I sometimes have the privilege of hearing from my colleagues in the money management community about the views expressed in my book, Buy and Hold is Dead (Again), as well as other articles that have been published in a variety of professional magazines and journals. The most recent correspondence I’ve enjoyed is with Brian Schreiner, Vice President of Schreiner Capital Management, Inc. Brian and I have exchanged views about the state of the money management industry in general, and more specifically the need for the industry to fully embrace the idea of active money management. Brian recently reread my book, and took issue with some of my ideas about quantitative decision making. For example, he correctly points out that in my book I call Modern Portfolio Theory the “father” (or something like it) of all quant models, when in fact, hardly anyone today thinks of MPT as being an example of quant. I feel that any technique for portfolio construction that doesn’t require reason, judgment, or informed intuition, but instead simply requires numbers to be plugged into a mathematical algorithm in order to asset allocate a portfolio, deserves the quant title. Here is what Brian had to say about quantitative portfolio management techniques:
"You get to my main point-- that investing is about making fewer mistakes. And, when it comes to mistake avoidance, computers are generally superior to human beings.
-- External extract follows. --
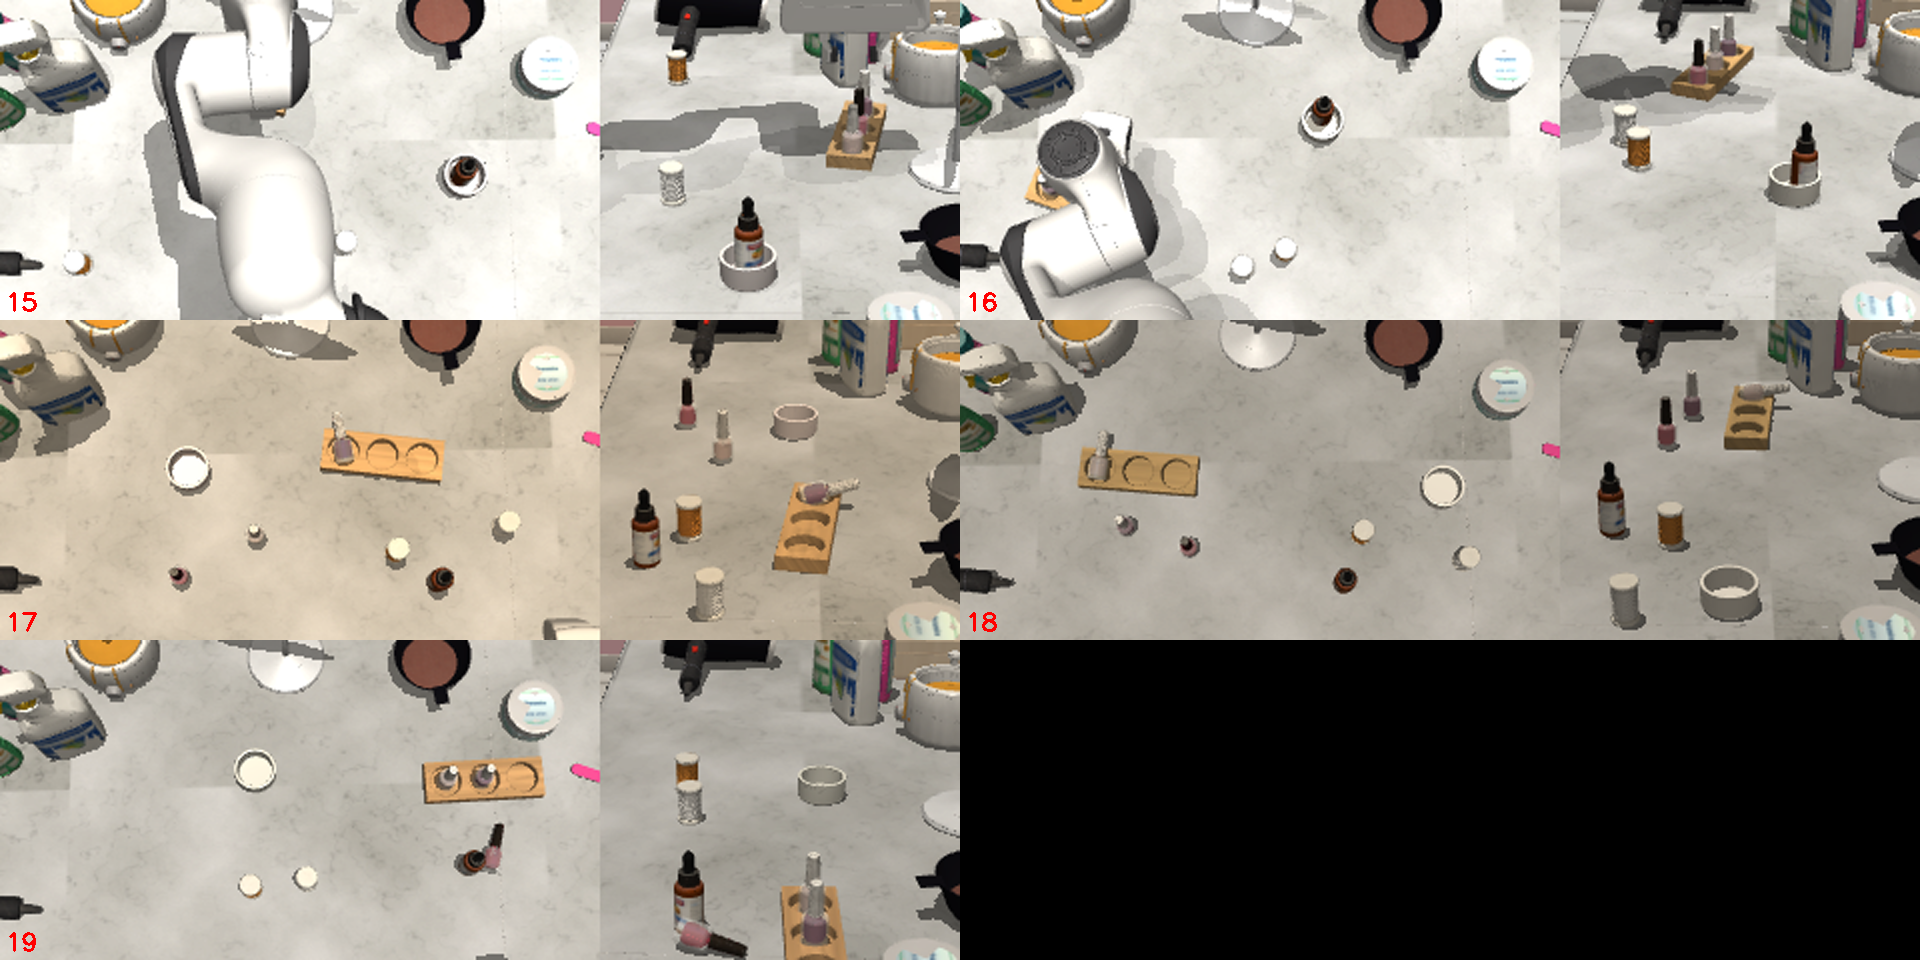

Quant is the answer to the root problems of behavioral finance. The investor has to understand what they are-- an animal that has evolved into a mistake prone homo sapien, full of misperceptions, misunderstandings, bias, emotion, fears, greed, ego and so on… Working from there, you can start to develop an investment strategy. And, inevitably, you will arrive at a solution that relies not on the mistake prone human, but on a rule-based system that has one primary objective: to avoid mistakes.”
I thought Brian hit this one almost out of the park, and asked him for permission to share his thoughts with you in this blog. I agree with almost everything, except the part about quant leading you to a rules based system that avoids mistakes. It turns out that quant models are built by humans who suffer from all of the biases and heuristics that make qualitative decision making so difficult. The problem with a rules based system is that the rules change, and when they do someone has to recognize the changes and update the model. The process is excruciating. The model worked in the past but it hasn’t been working lately. Why? Maybe it’s the rise of high frequency trading, or hedge fund activity, or unanticipated or unprecedented government market intervention. Should we change the model? If so we are in new territory with no track record….and on and on. I still believe its best not to rely too heavily on quant as a matter of good risk management, the same way you need to defend against poor judgment calls. I believe that all investment models work…until they don’t. That’s why we use both quant models and informed intuition at Pinnacle. Thanks for letting me share your thoughts Brian. I always appreciate the comments of intelligent and passionate investors anxious to improve our industry and advance the cause of active portfolio management.